This is the spirit which is abroad in the world—in the immigrant world; this is America's reward for having offered to every humble yet adventurous soul the longed-for opportunity, for having tendered a home and a refuge to the disinherited of every land. For only through such largesse could the spiritual revolution have been accomplished by which the age-old idea of loyalty to a racial group has been converted into an allegiance by racially divided and even opposite elements to a Patria representing essentially human as distinguished from political ideals.

Yes, this is the spirit which is abroad in the immigrant world to-day on both sides of the Atlantic, of which I may cite one or two illustrative examples.
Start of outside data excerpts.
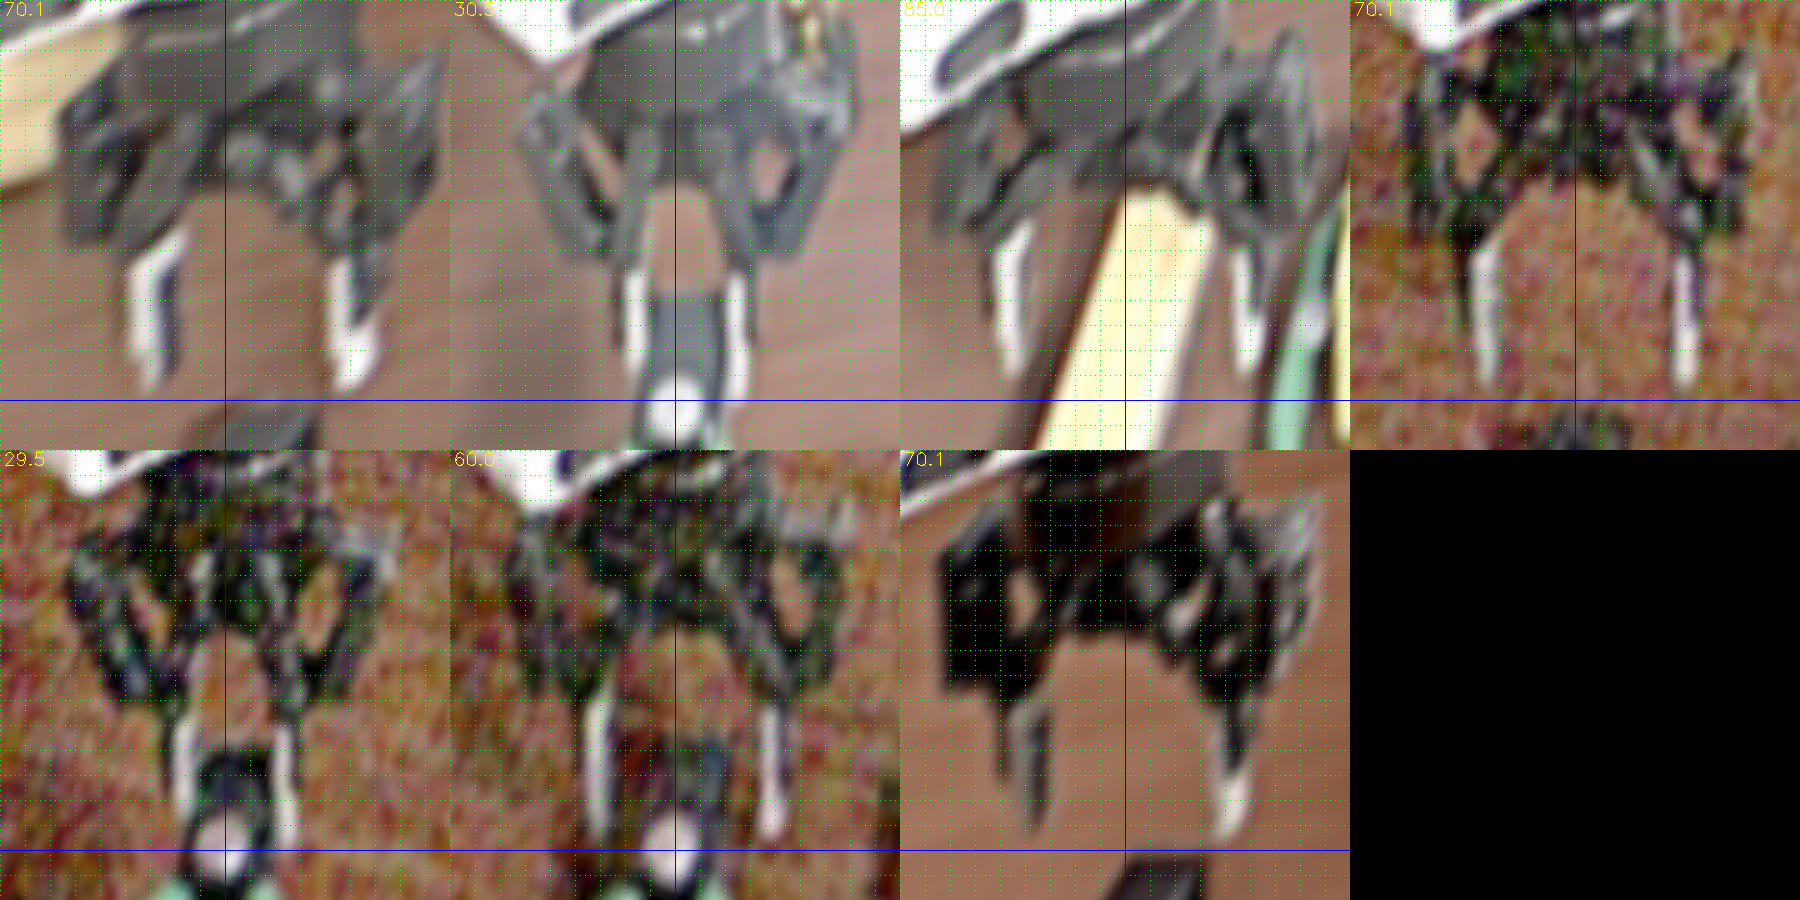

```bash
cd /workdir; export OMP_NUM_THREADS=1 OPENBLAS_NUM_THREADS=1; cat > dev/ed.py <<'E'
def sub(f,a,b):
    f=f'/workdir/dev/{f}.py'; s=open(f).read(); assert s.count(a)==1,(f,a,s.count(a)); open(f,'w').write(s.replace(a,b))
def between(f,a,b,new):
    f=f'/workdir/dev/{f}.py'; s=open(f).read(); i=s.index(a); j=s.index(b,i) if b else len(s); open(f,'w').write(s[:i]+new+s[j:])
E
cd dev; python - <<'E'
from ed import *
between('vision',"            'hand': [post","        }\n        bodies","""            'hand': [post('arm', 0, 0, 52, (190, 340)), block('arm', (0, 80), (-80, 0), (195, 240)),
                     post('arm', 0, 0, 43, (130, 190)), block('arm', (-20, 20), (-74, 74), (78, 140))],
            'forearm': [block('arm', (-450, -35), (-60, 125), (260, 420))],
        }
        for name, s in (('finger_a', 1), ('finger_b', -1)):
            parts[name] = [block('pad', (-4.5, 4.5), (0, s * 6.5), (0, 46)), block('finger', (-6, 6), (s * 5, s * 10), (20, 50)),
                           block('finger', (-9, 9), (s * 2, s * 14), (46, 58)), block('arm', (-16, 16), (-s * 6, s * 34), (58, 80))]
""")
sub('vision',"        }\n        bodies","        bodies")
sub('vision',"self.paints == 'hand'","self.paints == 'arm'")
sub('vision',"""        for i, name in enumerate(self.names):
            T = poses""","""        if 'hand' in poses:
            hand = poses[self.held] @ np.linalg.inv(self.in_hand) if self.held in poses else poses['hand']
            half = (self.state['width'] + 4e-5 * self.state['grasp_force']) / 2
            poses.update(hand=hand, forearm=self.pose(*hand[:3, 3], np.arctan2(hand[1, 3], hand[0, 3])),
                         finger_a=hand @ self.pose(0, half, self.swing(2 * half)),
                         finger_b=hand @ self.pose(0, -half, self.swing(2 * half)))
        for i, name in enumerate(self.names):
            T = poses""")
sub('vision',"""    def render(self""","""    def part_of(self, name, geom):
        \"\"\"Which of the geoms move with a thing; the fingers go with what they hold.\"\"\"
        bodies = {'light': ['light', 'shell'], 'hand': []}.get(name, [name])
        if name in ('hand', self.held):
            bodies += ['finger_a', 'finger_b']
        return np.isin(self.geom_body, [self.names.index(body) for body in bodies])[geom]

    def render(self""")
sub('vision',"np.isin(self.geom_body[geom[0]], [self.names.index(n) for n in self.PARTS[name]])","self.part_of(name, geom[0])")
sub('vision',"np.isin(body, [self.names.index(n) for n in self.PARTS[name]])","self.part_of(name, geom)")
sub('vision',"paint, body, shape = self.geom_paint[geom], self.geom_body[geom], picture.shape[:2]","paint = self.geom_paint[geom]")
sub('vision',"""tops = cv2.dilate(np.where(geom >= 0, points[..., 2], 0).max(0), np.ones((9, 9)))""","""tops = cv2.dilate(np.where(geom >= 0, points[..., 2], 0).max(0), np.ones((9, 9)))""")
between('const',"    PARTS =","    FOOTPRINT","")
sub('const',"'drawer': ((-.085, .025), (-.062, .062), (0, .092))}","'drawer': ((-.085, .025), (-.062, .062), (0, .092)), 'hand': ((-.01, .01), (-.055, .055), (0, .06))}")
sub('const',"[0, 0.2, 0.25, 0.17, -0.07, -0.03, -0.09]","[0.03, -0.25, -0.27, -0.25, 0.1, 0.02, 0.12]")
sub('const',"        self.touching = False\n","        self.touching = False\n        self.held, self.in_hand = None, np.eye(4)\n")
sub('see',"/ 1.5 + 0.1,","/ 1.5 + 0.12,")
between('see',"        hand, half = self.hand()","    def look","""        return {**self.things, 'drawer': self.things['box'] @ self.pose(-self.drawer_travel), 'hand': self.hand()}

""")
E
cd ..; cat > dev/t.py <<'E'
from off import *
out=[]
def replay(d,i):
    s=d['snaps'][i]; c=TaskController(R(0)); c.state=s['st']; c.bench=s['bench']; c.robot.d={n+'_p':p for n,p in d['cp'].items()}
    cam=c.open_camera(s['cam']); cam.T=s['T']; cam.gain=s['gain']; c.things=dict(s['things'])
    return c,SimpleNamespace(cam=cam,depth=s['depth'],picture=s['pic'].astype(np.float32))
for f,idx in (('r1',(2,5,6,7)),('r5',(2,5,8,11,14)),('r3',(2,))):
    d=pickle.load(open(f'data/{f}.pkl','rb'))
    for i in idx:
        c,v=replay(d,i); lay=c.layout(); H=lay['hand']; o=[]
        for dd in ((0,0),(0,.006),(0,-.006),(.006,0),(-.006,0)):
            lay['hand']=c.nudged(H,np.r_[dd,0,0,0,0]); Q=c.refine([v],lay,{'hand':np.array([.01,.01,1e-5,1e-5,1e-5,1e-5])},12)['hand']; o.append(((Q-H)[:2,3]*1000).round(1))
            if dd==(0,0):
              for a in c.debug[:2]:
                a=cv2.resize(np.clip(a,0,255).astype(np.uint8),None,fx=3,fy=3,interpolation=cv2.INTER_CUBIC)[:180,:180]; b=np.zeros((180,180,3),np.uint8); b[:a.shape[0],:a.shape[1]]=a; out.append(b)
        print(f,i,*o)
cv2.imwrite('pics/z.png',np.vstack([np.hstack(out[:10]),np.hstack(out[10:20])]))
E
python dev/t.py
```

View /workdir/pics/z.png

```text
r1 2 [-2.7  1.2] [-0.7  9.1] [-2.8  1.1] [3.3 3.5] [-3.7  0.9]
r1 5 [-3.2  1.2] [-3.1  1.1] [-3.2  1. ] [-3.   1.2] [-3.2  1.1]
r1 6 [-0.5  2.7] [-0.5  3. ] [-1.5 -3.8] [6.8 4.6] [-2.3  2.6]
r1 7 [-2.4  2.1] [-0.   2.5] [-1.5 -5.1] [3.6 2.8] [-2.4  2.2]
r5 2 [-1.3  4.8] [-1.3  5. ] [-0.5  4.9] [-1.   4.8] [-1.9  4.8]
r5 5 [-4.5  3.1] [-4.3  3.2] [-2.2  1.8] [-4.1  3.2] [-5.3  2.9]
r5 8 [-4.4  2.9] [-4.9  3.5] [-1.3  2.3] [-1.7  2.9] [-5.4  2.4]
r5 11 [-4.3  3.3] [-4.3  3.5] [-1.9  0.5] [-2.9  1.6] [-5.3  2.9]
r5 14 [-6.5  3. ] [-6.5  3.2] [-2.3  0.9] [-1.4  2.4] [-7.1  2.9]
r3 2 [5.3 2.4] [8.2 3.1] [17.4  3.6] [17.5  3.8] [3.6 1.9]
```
Some days ago an oldish peasant woman knocked at the door of the office of our military attaché here; then, in the presence of Uncle Sam's busy officers, she drew from the innermost pocket of her voluminous skirt a letter from her eldest son in America, and asked, a little timidly, for the kindness of an explanation as to the exact meaning of some of its contents, for it was not clear to her how her boys who were subject to military duty in Italy (and how that thought had worried her!) could be volunteers (and such happy volunteers, it seemed) in the Army of the United States.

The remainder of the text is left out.